We’d forgive you for thinking that roasting coffee is pretty universal and simple. You stick your green beans in the roaster and get them out when they’re brown, right?
Well, in a sense, yes, but of course there’s more to it than that. There are multiple factors to take into account when roasting those little green beans.
At Voyager, we have two Genio roasters, the first of their kind in the UK. We heat a rotating drum with the beans inside, a little like a washing machine drum. The Genio roasters are equipped with a Thermal Management System, which is a fancy name for the twiddly knobs that apply the heat to the drum, as well as the airflow flowing over the beans from an external fan.

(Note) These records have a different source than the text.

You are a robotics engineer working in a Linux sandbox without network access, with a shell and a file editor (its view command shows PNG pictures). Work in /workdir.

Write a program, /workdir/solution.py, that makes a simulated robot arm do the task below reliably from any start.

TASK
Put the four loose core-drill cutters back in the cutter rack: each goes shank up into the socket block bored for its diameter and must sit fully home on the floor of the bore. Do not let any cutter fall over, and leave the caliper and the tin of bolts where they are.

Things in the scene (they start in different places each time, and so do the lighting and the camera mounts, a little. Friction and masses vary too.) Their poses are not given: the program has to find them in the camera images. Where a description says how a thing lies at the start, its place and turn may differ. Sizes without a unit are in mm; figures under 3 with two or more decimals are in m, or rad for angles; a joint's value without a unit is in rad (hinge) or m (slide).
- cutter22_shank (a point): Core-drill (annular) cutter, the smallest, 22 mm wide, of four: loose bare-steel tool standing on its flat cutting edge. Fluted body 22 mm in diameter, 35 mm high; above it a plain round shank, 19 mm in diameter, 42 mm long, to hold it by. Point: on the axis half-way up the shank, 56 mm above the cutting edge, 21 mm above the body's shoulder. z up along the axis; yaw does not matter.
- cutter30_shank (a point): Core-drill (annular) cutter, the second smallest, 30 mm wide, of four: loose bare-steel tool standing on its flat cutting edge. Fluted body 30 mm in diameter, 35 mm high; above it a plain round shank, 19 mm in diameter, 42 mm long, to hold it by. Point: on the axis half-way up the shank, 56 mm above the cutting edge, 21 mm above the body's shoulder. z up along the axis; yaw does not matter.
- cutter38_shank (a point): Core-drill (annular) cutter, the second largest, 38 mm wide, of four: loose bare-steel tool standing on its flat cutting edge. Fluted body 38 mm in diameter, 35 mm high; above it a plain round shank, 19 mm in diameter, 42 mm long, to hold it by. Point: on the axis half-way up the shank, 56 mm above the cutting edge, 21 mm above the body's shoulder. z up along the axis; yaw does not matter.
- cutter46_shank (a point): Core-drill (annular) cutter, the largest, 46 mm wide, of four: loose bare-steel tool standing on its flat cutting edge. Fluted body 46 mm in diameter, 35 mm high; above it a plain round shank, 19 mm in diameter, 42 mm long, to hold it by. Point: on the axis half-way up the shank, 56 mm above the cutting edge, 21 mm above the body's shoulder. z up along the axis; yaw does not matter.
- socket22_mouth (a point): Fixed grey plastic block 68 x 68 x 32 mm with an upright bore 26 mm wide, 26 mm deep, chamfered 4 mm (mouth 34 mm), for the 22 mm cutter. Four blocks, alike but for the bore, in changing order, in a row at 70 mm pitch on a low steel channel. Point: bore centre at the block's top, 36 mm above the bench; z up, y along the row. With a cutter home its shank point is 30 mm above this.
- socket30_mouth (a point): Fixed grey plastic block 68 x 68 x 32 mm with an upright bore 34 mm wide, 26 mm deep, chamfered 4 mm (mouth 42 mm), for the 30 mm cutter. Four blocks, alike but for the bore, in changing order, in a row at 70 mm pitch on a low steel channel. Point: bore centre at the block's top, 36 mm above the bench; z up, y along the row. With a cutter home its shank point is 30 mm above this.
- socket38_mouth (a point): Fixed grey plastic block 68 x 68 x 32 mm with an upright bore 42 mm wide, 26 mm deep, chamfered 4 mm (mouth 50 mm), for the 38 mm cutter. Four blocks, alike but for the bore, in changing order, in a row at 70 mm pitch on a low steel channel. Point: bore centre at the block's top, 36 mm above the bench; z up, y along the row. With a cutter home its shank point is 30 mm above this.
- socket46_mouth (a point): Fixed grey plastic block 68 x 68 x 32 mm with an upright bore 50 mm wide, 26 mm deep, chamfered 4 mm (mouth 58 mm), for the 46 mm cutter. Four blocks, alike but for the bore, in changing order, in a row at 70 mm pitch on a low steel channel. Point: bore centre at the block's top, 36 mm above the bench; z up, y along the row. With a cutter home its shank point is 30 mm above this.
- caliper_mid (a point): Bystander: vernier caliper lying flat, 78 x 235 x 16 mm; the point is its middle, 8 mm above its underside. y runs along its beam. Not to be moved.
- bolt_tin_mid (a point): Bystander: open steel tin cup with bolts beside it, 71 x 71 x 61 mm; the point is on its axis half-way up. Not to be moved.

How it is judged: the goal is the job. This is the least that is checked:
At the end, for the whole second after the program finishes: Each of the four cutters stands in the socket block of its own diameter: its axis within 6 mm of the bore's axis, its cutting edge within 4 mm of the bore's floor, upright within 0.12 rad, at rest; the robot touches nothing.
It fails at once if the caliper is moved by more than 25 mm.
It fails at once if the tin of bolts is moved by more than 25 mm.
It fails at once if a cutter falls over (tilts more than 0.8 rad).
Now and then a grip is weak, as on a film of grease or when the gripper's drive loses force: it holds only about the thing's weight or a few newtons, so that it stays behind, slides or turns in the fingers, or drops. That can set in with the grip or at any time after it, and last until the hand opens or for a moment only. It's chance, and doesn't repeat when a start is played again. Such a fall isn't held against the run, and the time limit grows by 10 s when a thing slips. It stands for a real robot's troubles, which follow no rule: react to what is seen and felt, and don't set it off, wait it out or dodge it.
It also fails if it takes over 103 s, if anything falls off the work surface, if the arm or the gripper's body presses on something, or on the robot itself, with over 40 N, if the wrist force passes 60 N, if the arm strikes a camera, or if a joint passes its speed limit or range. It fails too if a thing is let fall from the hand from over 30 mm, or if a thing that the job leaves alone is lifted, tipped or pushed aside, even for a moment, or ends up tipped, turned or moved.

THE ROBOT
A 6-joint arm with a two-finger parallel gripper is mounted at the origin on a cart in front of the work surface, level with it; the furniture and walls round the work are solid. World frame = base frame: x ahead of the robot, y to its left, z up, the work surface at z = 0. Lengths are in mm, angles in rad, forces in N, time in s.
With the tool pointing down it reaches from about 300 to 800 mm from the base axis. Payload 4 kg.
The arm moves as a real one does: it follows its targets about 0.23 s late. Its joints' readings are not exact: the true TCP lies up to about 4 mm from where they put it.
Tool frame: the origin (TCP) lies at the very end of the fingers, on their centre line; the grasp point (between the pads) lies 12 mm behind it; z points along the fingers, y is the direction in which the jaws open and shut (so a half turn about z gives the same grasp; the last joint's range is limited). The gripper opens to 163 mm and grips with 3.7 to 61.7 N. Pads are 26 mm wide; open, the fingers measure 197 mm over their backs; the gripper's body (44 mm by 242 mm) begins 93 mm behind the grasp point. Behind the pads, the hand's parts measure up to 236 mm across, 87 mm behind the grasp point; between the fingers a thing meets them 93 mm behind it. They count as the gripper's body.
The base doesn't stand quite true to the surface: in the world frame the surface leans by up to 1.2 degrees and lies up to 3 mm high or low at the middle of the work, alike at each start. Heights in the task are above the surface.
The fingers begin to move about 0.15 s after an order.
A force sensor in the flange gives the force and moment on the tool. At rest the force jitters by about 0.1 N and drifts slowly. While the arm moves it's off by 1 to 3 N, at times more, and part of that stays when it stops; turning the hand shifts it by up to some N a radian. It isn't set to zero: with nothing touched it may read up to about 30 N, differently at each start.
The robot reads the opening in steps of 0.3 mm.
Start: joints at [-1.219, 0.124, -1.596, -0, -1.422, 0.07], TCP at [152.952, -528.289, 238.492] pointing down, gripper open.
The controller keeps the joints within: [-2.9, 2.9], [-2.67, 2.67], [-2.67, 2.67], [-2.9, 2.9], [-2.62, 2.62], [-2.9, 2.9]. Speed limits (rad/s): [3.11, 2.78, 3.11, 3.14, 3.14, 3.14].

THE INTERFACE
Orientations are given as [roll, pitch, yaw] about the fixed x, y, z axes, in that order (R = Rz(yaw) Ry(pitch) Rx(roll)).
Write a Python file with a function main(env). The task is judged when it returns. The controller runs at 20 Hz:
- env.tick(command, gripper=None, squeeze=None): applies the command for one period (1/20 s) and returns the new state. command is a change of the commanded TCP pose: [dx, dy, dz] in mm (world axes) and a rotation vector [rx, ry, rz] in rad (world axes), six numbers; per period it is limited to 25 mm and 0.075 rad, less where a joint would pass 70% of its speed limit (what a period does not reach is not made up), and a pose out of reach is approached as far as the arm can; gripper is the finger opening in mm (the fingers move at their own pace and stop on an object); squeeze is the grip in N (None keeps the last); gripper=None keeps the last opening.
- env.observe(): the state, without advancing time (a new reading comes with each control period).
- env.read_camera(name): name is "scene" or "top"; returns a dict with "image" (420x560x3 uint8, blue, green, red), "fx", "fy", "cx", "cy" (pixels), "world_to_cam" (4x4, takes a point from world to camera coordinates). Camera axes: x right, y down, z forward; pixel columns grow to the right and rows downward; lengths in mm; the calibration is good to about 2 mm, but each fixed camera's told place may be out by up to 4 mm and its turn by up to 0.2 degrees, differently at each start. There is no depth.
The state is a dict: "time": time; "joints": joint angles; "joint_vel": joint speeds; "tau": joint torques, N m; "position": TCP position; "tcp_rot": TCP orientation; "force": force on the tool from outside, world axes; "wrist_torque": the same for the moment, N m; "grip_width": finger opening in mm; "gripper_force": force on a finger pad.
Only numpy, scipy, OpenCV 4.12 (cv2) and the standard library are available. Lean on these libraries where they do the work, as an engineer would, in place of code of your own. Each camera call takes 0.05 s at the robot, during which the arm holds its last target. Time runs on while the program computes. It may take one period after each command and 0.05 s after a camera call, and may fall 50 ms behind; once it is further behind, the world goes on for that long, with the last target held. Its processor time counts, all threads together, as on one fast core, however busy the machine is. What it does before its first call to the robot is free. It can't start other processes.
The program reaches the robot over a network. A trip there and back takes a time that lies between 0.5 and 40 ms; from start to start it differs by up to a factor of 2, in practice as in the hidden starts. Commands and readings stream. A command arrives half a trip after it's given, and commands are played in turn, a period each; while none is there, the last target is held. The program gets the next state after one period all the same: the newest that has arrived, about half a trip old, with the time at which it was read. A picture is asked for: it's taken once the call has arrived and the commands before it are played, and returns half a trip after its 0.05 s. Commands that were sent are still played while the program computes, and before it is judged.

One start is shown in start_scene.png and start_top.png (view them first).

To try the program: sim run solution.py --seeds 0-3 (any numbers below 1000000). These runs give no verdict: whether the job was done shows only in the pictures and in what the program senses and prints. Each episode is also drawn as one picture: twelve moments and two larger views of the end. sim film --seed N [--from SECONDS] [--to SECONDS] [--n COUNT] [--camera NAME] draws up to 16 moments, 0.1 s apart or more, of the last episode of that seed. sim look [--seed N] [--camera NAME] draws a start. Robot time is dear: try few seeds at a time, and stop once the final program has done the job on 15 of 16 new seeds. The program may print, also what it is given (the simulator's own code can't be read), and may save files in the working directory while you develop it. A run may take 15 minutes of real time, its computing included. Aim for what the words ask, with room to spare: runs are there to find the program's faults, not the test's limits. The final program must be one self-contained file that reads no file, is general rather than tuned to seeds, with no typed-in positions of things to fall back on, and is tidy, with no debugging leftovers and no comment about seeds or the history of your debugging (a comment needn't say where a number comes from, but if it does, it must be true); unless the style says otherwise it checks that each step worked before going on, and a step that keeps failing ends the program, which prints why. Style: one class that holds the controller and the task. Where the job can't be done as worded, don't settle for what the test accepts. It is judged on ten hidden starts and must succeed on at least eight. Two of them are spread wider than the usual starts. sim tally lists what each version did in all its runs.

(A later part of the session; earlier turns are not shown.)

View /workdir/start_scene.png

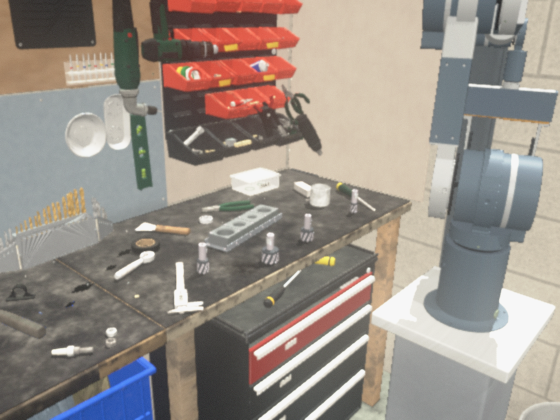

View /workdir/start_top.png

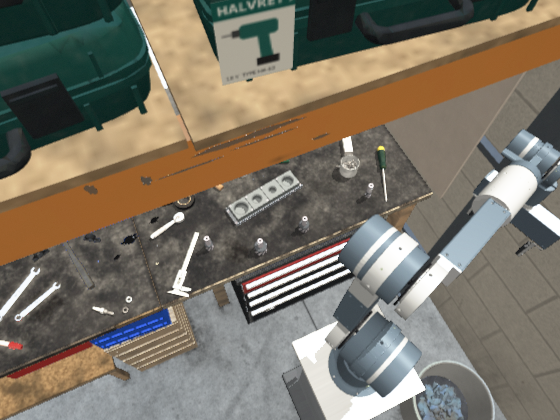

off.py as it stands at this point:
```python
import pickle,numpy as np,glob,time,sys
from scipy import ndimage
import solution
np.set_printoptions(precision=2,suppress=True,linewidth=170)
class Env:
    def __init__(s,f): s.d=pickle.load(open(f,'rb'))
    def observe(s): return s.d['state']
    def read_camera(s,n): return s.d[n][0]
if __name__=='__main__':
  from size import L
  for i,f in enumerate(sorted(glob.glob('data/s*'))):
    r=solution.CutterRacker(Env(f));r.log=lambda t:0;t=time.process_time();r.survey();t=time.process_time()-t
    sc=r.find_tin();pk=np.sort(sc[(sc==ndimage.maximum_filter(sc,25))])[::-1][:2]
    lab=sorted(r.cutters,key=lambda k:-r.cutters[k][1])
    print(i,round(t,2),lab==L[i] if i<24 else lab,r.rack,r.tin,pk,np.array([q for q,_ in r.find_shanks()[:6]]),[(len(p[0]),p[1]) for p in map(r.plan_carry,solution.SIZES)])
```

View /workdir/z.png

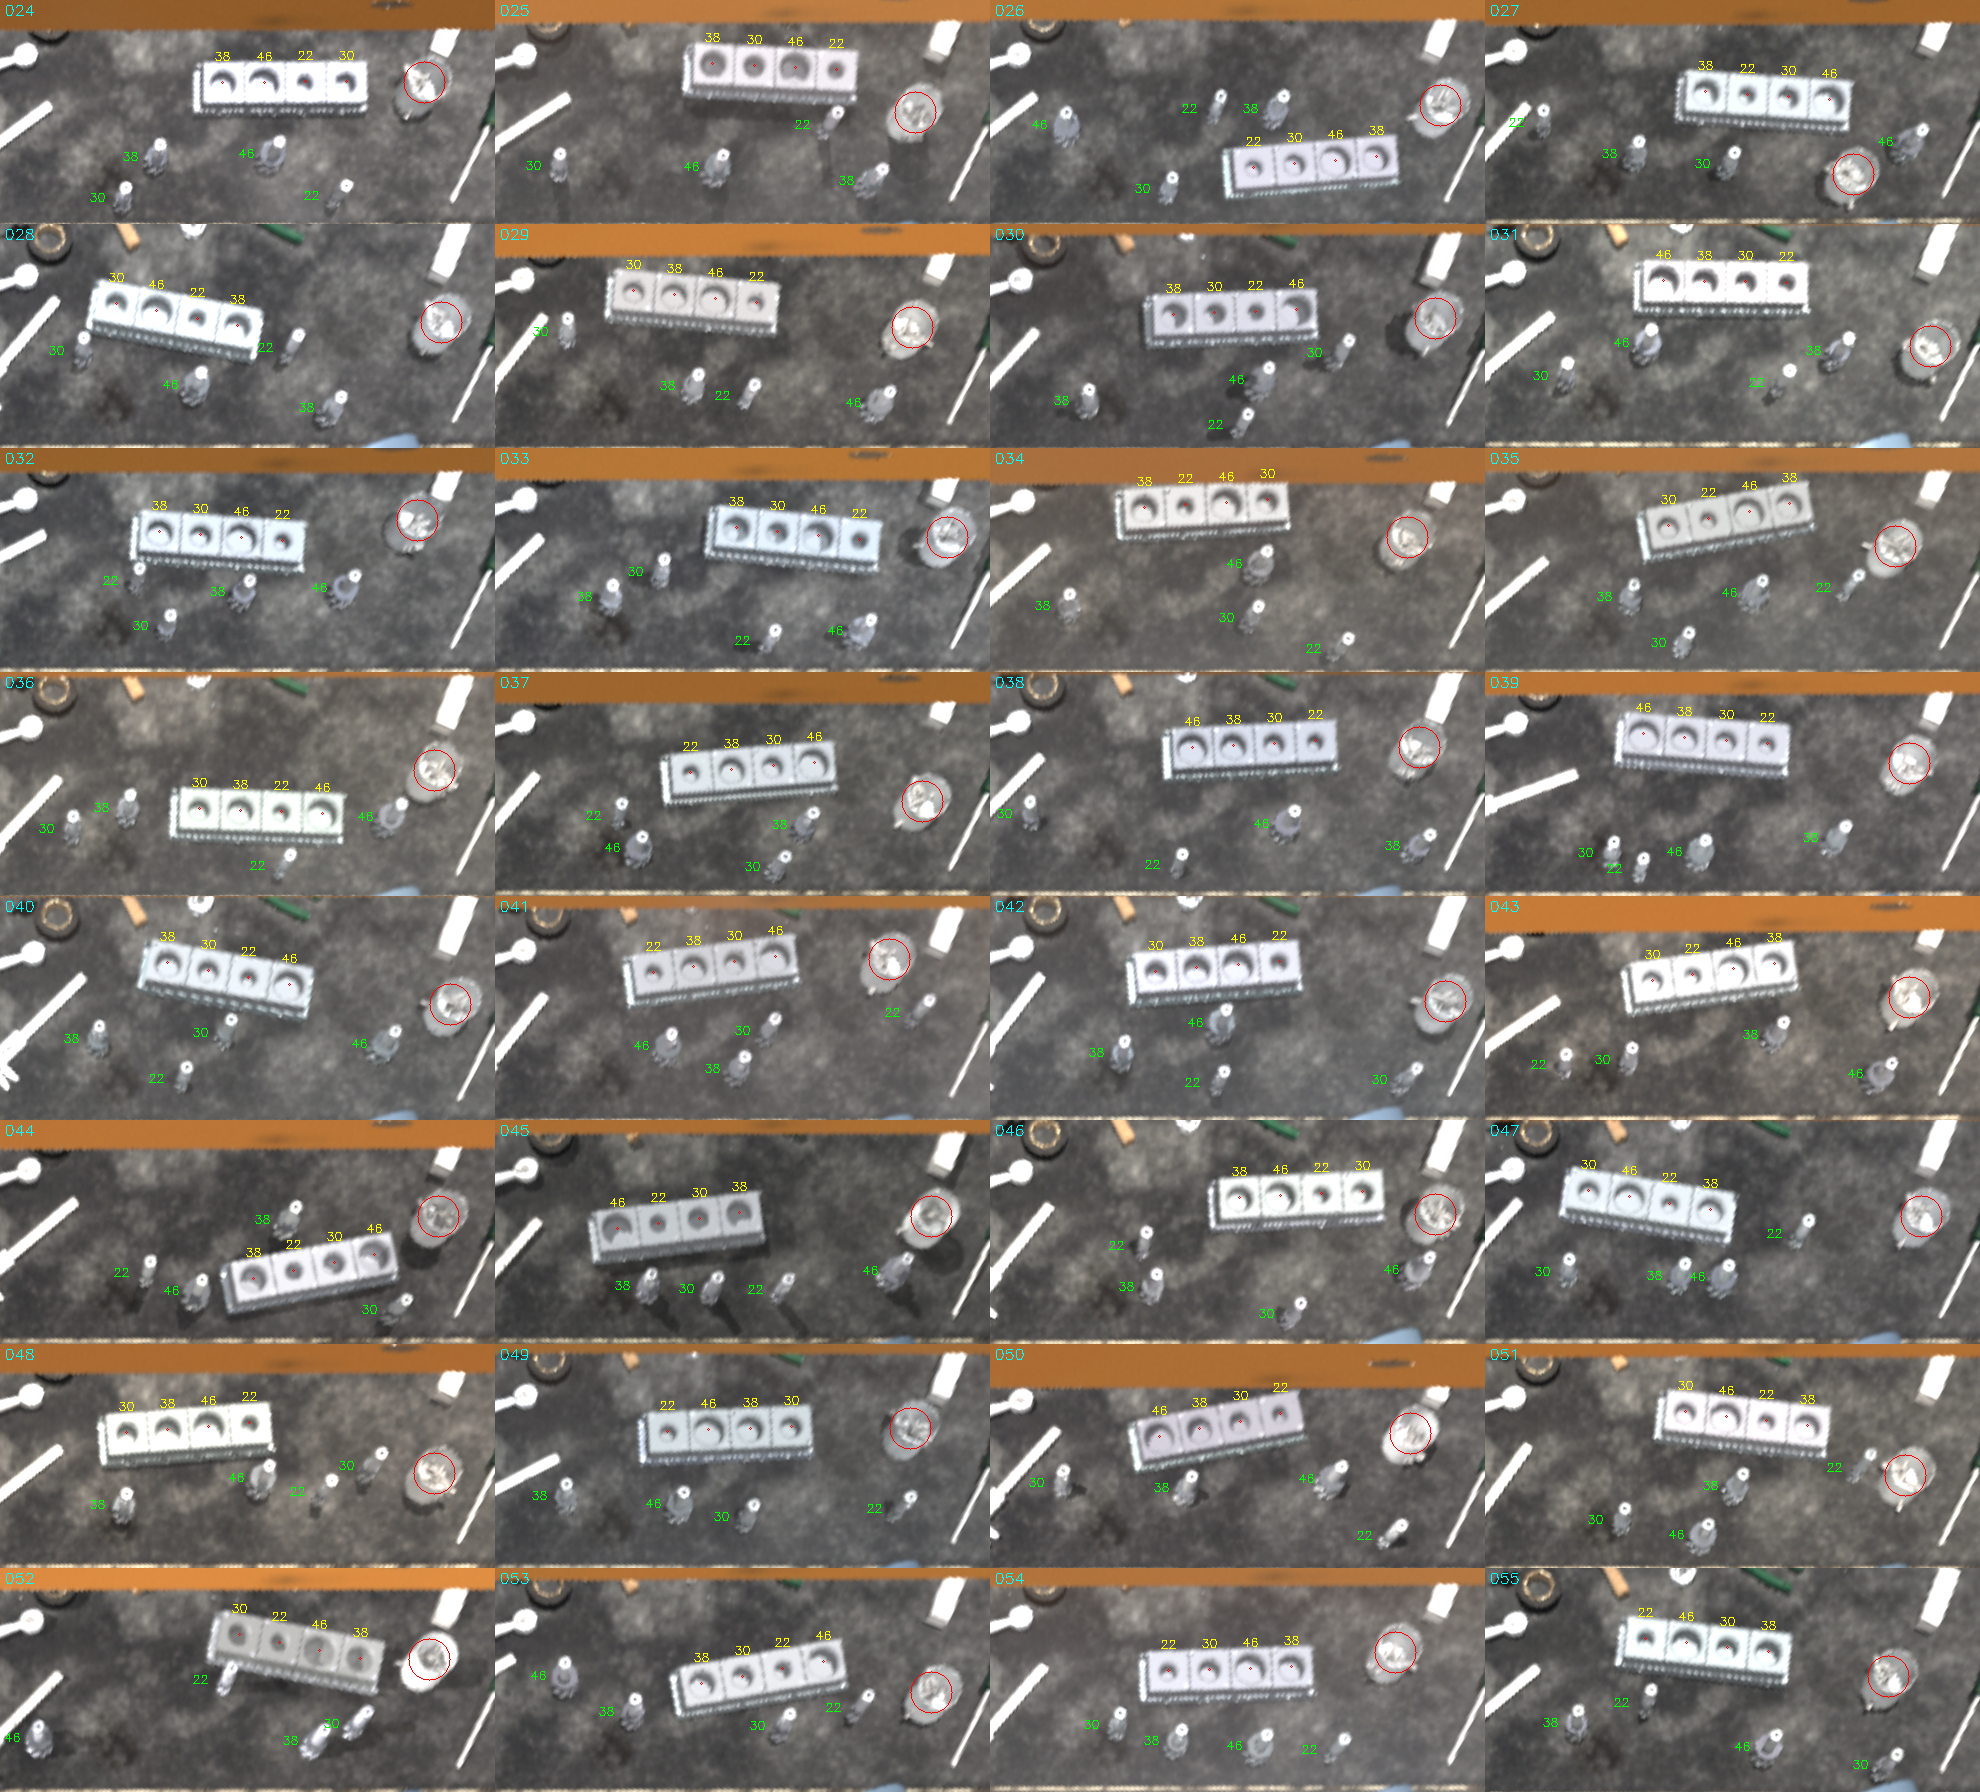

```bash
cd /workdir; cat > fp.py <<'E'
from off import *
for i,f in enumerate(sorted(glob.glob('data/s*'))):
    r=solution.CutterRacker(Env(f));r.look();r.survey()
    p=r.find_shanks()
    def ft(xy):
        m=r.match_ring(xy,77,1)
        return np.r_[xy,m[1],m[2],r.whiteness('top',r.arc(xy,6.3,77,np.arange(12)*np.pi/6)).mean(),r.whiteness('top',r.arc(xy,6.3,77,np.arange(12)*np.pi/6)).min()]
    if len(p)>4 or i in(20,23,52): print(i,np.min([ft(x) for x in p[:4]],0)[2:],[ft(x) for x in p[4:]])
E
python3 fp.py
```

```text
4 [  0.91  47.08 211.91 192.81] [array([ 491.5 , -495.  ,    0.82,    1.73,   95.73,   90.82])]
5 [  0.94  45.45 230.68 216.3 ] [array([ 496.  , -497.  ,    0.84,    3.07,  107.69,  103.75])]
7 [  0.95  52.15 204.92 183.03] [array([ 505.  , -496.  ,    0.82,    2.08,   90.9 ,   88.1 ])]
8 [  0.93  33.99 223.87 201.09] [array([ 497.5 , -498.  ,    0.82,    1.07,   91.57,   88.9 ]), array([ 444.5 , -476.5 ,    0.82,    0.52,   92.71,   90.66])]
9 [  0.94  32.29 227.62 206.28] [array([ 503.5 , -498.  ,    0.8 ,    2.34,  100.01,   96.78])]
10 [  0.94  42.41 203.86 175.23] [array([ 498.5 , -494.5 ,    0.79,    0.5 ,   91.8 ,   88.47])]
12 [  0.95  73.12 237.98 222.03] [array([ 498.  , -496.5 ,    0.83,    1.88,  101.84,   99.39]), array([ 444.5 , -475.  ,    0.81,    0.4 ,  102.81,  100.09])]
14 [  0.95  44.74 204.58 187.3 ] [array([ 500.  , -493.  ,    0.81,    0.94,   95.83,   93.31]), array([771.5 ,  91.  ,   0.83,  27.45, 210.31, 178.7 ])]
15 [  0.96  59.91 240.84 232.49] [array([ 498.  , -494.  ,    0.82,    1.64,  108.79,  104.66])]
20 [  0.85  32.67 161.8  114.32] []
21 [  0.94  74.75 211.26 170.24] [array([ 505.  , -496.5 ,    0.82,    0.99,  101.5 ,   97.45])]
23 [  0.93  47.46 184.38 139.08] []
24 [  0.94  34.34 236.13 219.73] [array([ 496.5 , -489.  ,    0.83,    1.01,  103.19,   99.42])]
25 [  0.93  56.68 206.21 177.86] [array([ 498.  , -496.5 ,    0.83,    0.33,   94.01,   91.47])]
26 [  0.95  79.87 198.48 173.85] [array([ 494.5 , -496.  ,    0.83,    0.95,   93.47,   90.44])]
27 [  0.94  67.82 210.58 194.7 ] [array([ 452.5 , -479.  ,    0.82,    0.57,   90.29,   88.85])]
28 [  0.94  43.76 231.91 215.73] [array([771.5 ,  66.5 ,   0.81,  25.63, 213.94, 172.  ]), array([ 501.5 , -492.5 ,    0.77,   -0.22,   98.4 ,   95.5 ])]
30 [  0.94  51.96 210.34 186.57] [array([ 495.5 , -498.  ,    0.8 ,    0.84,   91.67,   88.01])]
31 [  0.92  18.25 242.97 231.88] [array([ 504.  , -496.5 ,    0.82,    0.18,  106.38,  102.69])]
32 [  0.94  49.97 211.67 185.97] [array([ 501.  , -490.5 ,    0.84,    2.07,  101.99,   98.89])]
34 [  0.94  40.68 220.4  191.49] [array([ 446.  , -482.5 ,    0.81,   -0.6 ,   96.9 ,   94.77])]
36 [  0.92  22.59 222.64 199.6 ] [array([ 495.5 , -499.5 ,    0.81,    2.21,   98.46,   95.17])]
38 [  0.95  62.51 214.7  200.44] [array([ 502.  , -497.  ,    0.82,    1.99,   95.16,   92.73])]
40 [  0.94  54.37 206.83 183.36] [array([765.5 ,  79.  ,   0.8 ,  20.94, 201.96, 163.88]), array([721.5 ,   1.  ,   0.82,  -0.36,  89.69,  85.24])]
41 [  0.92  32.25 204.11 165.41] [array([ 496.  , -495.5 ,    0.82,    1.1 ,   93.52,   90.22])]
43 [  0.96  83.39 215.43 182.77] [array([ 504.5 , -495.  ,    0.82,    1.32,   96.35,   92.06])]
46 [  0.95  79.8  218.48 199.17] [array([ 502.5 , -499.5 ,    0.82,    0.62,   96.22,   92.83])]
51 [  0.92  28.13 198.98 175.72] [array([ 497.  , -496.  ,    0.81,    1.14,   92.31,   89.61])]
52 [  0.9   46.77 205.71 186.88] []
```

Then there are the beans, no two types of coffee bean are the same! A naturally processed, Heirloom variety from Ethiopia will need a completely different set of circumstances, or what we call a ‘roast profile’, to a washed processed, Caturra from Colombia.
A green coffee bean – believe it or not – doesn’t smell or taste anything like coffee until it’s roasted. It’s down to the skills of our roasters to coax the hidden flavours from their waxy green shells.
A tweak of the heat here and a turn of the airflow there, trialled and tasted (the best bit 😉) over a few roasts and bingo! We’ve hit the jackpot, and we save the perfect set of controls as our ‘roast profile’.
We then use this as a guide for our future roasts, enabling us to recreate the best tasting coffee for our customers again and again.